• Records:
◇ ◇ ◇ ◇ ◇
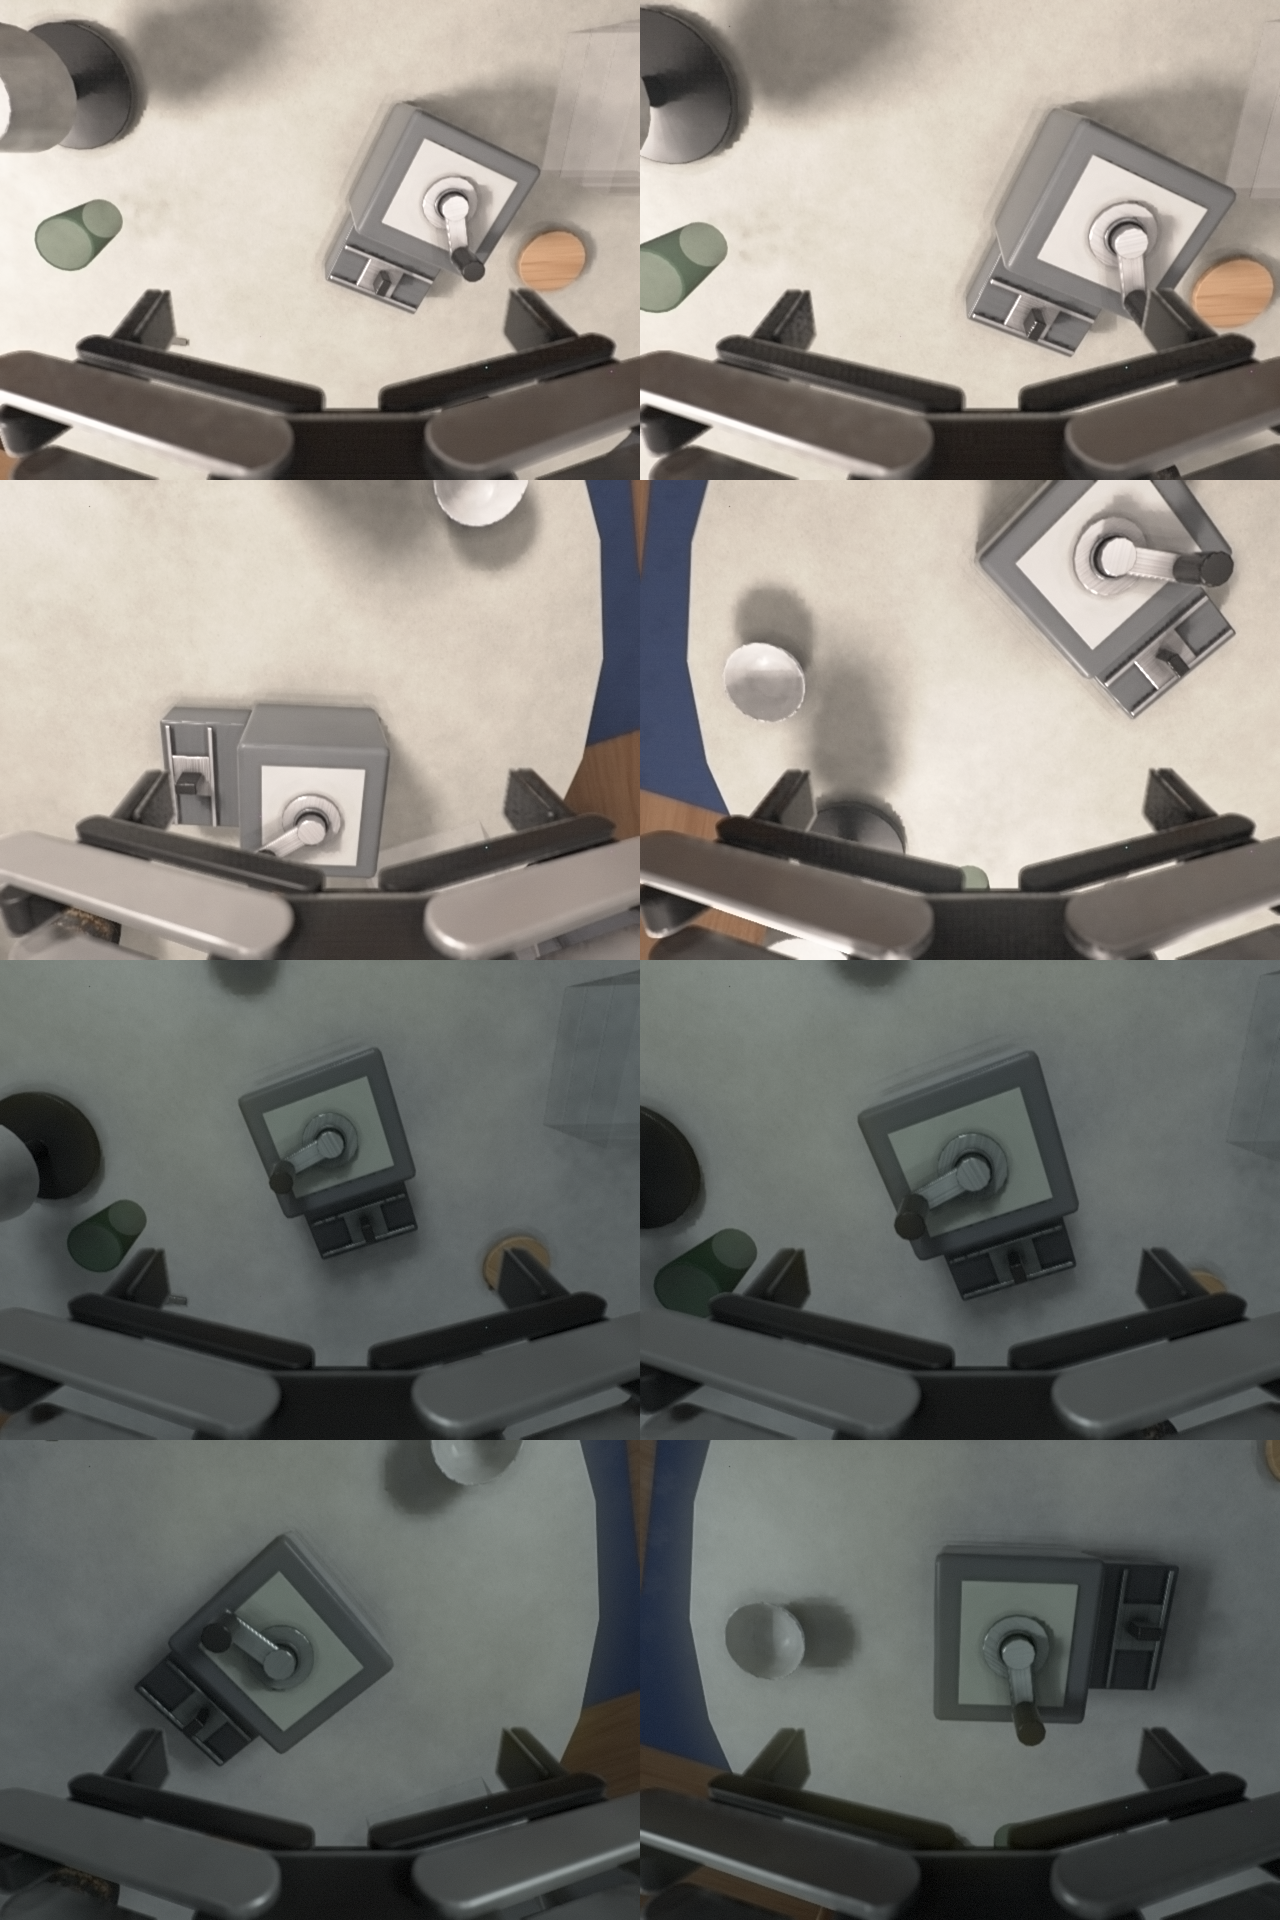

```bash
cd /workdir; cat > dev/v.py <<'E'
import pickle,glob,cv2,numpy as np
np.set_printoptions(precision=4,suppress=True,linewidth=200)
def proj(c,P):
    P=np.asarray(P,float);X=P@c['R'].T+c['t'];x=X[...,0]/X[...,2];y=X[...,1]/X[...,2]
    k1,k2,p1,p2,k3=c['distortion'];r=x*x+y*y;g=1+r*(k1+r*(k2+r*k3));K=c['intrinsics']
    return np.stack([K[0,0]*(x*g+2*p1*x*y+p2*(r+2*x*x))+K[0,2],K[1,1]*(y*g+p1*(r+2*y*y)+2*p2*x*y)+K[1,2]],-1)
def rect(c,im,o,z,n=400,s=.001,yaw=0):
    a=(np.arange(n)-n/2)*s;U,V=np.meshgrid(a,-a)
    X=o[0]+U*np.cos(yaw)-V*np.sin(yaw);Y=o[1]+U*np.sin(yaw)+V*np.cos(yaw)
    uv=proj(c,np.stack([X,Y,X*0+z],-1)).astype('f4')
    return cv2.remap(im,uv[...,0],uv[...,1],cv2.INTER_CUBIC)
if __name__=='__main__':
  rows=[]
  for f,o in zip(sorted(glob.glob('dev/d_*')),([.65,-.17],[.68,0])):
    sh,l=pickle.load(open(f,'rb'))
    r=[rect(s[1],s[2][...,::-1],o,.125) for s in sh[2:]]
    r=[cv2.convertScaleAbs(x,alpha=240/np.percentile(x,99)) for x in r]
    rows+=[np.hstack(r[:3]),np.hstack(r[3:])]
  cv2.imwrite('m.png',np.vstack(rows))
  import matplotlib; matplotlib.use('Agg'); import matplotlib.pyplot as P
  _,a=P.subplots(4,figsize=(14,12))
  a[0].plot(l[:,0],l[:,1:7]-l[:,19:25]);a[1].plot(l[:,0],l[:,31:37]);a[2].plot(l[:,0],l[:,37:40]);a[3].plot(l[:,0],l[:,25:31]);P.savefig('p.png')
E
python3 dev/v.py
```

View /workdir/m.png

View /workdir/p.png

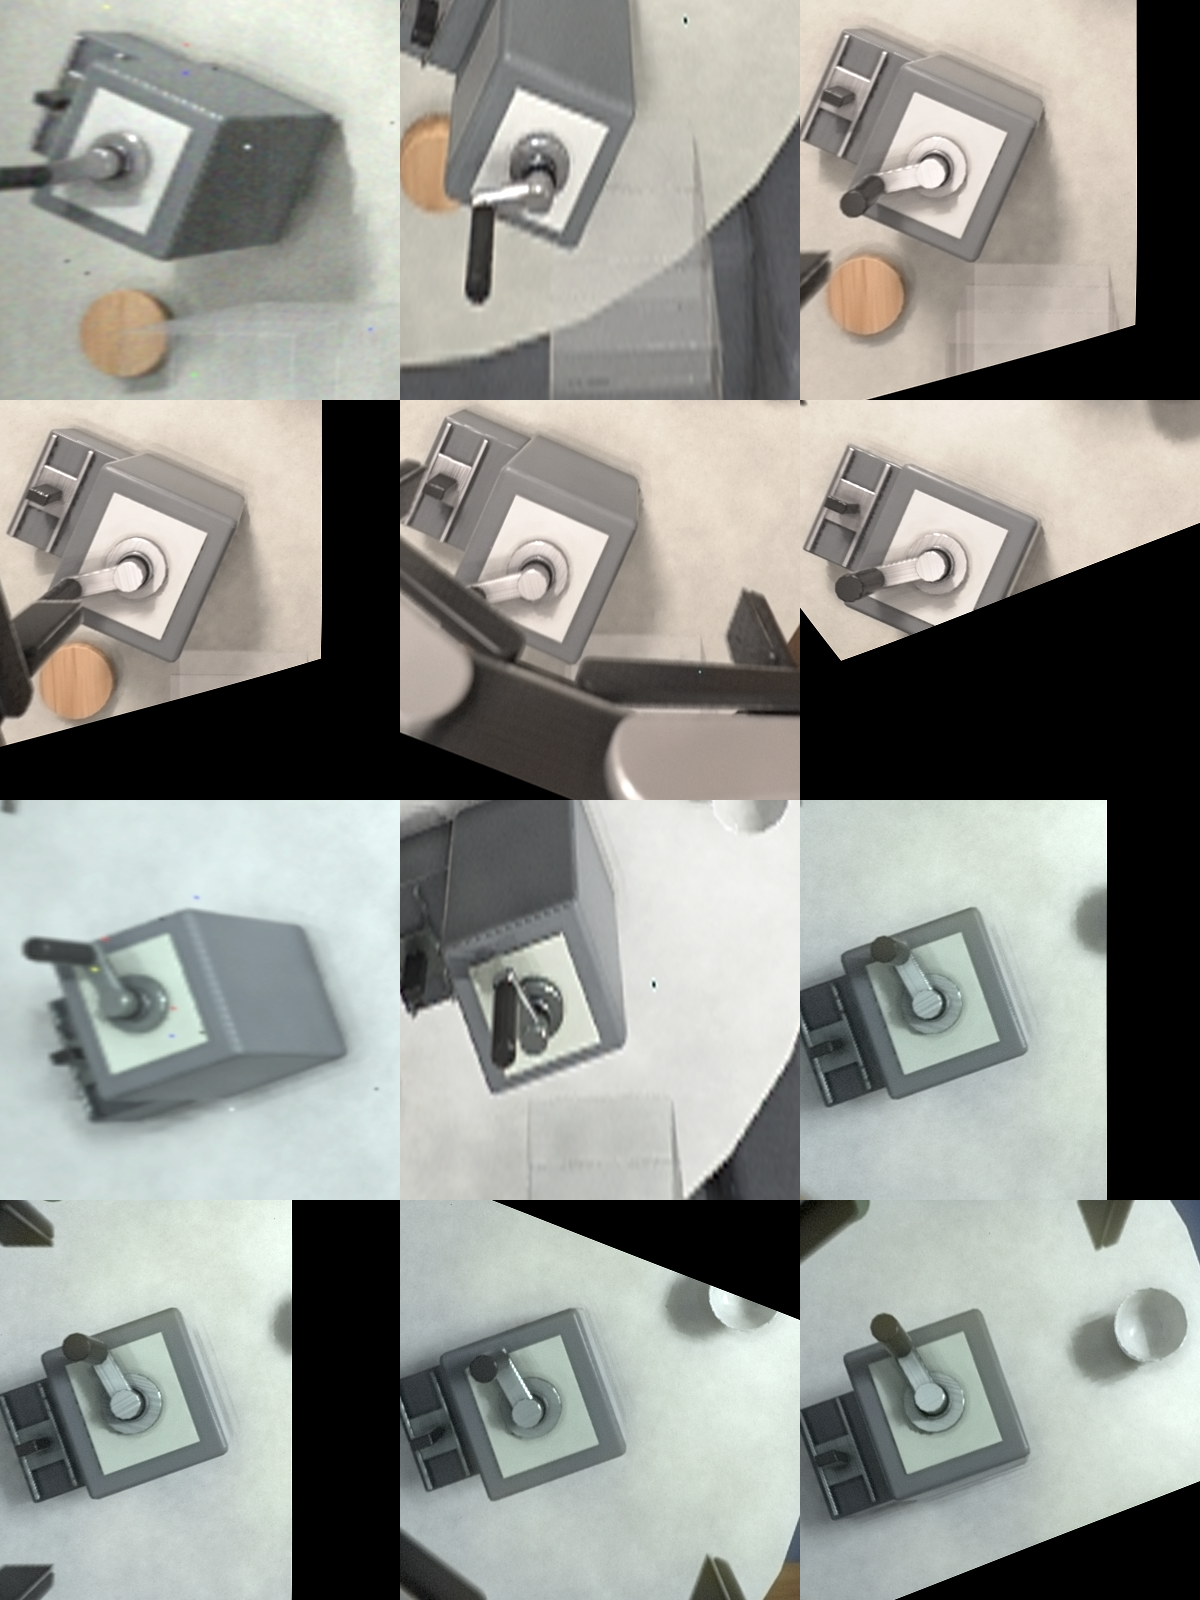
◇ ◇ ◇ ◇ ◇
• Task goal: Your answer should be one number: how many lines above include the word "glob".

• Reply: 2